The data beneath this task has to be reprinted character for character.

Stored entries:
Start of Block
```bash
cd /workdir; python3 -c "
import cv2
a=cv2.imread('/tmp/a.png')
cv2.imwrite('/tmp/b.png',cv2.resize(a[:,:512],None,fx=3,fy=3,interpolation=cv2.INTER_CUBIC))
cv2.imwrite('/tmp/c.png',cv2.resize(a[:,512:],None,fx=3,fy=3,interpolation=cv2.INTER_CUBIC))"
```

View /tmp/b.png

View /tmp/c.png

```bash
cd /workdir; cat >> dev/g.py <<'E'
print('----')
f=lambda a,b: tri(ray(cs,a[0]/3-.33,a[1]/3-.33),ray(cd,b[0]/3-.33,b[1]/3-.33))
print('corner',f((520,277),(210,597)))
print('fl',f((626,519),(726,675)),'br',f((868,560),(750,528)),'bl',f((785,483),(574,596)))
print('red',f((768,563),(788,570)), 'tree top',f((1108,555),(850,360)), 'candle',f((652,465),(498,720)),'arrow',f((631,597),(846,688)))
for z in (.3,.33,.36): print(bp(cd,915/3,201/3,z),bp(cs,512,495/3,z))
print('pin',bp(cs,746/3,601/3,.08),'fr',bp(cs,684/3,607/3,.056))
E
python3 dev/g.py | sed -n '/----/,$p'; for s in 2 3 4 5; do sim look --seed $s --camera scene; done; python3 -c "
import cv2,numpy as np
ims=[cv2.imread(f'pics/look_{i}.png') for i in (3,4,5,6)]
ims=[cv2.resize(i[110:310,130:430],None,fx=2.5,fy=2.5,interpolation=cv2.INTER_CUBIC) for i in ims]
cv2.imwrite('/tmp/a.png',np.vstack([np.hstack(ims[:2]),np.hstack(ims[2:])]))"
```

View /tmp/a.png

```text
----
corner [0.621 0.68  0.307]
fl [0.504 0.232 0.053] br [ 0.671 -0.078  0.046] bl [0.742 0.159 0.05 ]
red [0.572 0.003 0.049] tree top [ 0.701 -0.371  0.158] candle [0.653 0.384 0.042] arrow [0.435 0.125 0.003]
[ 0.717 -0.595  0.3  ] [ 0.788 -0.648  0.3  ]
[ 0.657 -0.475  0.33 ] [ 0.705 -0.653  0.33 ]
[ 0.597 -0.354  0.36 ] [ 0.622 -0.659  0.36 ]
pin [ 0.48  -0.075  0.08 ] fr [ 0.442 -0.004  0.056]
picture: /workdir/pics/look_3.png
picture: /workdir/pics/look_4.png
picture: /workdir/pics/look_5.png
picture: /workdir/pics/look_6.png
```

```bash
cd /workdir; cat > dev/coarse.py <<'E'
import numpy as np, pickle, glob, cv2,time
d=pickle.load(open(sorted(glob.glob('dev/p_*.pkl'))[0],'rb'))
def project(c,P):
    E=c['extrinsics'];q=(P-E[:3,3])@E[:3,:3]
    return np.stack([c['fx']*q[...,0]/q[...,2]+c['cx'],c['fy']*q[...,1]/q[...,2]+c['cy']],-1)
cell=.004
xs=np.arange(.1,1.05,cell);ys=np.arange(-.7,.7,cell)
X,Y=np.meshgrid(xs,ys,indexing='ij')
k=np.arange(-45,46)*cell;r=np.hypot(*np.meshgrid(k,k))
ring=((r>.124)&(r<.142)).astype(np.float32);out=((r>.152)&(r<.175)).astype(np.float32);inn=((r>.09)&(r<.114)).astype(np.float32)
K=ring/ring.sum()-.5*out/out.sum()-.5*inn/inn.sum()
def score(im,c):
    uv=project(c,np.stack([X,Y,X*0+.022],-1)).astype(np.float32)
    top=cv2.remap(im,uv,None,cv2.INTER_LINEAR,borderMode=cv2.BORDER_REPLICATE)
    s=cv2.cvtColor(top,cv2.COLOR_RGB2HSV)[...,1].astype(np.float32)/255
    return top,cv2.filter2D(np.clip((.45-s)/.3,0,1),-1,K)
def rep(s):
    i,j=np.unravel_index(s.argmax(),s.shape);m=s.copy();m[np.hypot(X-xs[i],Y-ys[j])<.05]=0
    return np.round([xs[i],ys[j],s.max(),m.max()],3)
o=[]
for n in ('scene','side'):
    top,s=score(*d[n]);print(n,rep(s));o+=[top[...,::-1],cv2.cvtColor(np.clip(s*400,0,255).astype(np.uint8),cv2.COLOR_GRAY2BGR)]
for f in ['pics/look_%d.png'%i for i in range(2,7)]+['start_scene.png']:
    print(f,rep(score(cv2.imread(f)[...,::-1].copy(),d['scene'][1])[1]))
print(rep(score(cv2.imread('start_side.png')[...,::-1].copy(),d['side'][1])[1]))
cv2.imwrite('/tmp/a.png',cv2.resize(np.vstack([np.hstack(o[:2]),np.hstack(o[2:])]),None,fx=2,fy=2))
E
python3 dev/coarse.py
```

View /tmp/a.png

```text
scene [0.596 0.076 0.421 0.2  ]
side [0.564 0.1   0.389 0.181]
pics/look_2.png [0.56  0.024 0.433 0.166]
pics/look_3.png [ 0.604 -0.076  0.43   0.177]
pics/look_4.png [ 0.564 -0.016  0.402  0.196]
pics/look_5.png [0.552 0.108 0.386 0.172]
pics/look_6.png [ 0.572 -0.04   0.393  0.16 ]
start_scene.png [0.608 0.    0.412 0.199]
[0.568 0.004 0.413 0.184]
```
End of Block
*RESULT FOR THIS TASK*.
```bash
cd /workdir; python3 -c "
import cv2
a=cv2.imread('/tmp/a.png')
cv2.imwrite('/tmp/b.png',cv2.resize(a[:,:512],None,fx=3,fy=3,interpolation=cv2.INTER_CUBIC))
cv2.imwrite('/tmp/c.png',cv2.resize(a[:,512:],None,fx=3,fy=3,interpolation=cv2.INTER_CUBIC))"
```

View /tmp/b.png

View /tmp/c.png

```bash
cd /workdir; cat >> dev/g.py <<'E'
print('----')
f=lambda a,b: tri(ray(cs,a[0]/3-.33,a[1]/3-.33),ray(cd,b[0]/3-.33,b[1]/3-.33))
print('corner',f((520,277),(210,597)))
print('fl',f((626,519),(726,675)),'br',f((868,560),(750,528)),'bl',f((785,483),(574,596)))
print('red',f((768,563),(788,570)), 'tree top',f((1108,555),(850,360)), 'candle',f((652,465),(498,720)),'arrow',f((631,597),(846,688)))
for z in (.3,.33,.36): print(bp(cd,915/3,201/3,z),bp(cs,512,495/3,z))
print('pin',bp(cs,746/3,601/3,.08),'fr',bp(cs,684/3,607/3,.056))
E
python3 dev/g.py | sed -n '/----/,$p'; for s in 2 3 4 5; do sim look --seed $s --camera scene; done; python3 -c "
import cv2,numpy as np
ims=[cv2.imread(f'pics/look_{i}.png') for i in (3,4,5,6)]
ims=[cv2.resize(i[110:310,130:430],None,fx=2.5,fy=2.5,interpolation=cv2.INTER_CUBIC) for i in ims]
cv2.imwrite('/tmp/a.png',np.vstack([np.hstack(ims[:2]),np.hstack(ims[2:])]))"
```

View /tmp/a.png

```text
----
corner [0.621 0.68  0.307]
fl [0.504 0.232 0.053] br [ 0.671 -0.078  0.046] bl [0.742 0.159 0.05 ]
red [0.572 0.003 0.049] tree top [ 0.701 -0.371  0.158] candle [0.653 0.384 0.042] arrow [0.435 0.125 0.003]
[ 0.717 -0.595  0.3  ] [ 0.788 -0.648  0.3  ]
[ 0.657 -0.475  0.33 ] [ 0.705 -0.653  0.33 ]
[ 0.597 -0.354  0.36 ] [ 0.622 -0.659  0.36 ]
pin [ 0.48  -0.075  0.08 ] fr [ 0.442 -0.004  0.056]
picture: /workdir/pics/look_3.png
picture: /workdir/pics/look_4.png
picture: /workdir/pics/look_5.png
picture: /workdir/pics/look_6.png
```

```bash
cd /workdir; cat > dev/coarse.py <<'E'
import numpy as np, pickle, glob, cv2,time
d=pickle.load(open(sorted(glob.glob('dev/p_*.pkl'))[0],'rb'))
def project(c,P):
    E=c['extrinsics'];q=(P-E[:3,3])@E[:3,:3]
    return np.stack([c['fx']*q[...,0]/q[...,2]+c['cx'],c['fy']*q[...,1]/q[...,2]+c['cy']],-1)
cell=.004
xs=np.arange(.1,1.05,cell);ys=np.arange(-.7,.7,cell)
X,Y=np.meshgrid(xs,ys,indexing='ij')
k=np.arange(-45,46)*cell;r=np.hypot(*np.meshgrid(k,k))
ring=((r>.124)&(r<.142)).astype(np.float32);out=((r>.152)&(r<.175)).astype(np.float32);inn=((r>.09)&(r<.114)).astype(np.float32)
K=ring/ring.sum()-.5*out/out.sum()-.5*inn/inn.sum()
def score(im,c):
    uv=project(c,np.stack([X,Y,X*0+.022],-1)).astype(np.float32)
    top=cv2.remap(im,uv,None,cv2.INTER_LINEAR,borderMode=cv2.BORDER_REPLICATE)
    s=cv2.cvtColor(top,cv2.COLOR_RGB2HSV)[...,1].astype(np.float32)/255
    return top,cv2.filter2D(np.clip((.45-s)/.3,0,1),-1,K)
def rep(s):
    i,j=np.unravel_index(s.argmax(),s.shape);m=s.copy();m[np.hypot(X-xs[i],Y-ys[j])<.05]=0
    return np.round([xs[i],ys[j],s.max(),m.max()],3)
o=[]
for n in ('scene','side'):
    top,s=score(*d[n]);print(n,rep(s));o+=[top[...,::-1],cv2.cvtColor(np.clip(s*400,0,255).astype(np.uint8),cv2.COLOR_GRAY2BGR)]
for f in ['pics/look_%d.png'%i for i in range(2,7)]+['start_scene.png']:
    print(f,rep(score(cv2.imread(f)[...,::-1].copy(),d['scene'][1])[1]))
print(rep(score(cv2.imread('start_side.png')[...,::-1].copy(),d['side'][1])[1]))
cv2.imwrite('/tmp/a.png',cv2.resize(np.vstack([np.hstack(o[:2]),np.hstack(o[2:])]),None,fx=2,fy=2))
E
python3 dev/coarse.py
```

View /tmp/a.png

```text
scene [0.596 0.076 0.421 0.2  ]
side [0.564 0.1   0.389 0.181]
pics/look_2.png [0.56  0.024 0.433 0.166]
pics/look_3.png [ 0.604 -0.076  0.43   0.177]
pics/look_4.png [ 0.564 -0.016  0.402  0.196]
pics/look_5.png [0.552 0.108 0.386 0.172]
pics/look_6.png [ 0.572 -0.04   0.393  0.16 ]
start_scene.png [0.608 0.    0.412 0.199]
[0.568 0.004 0.413 0.184]
```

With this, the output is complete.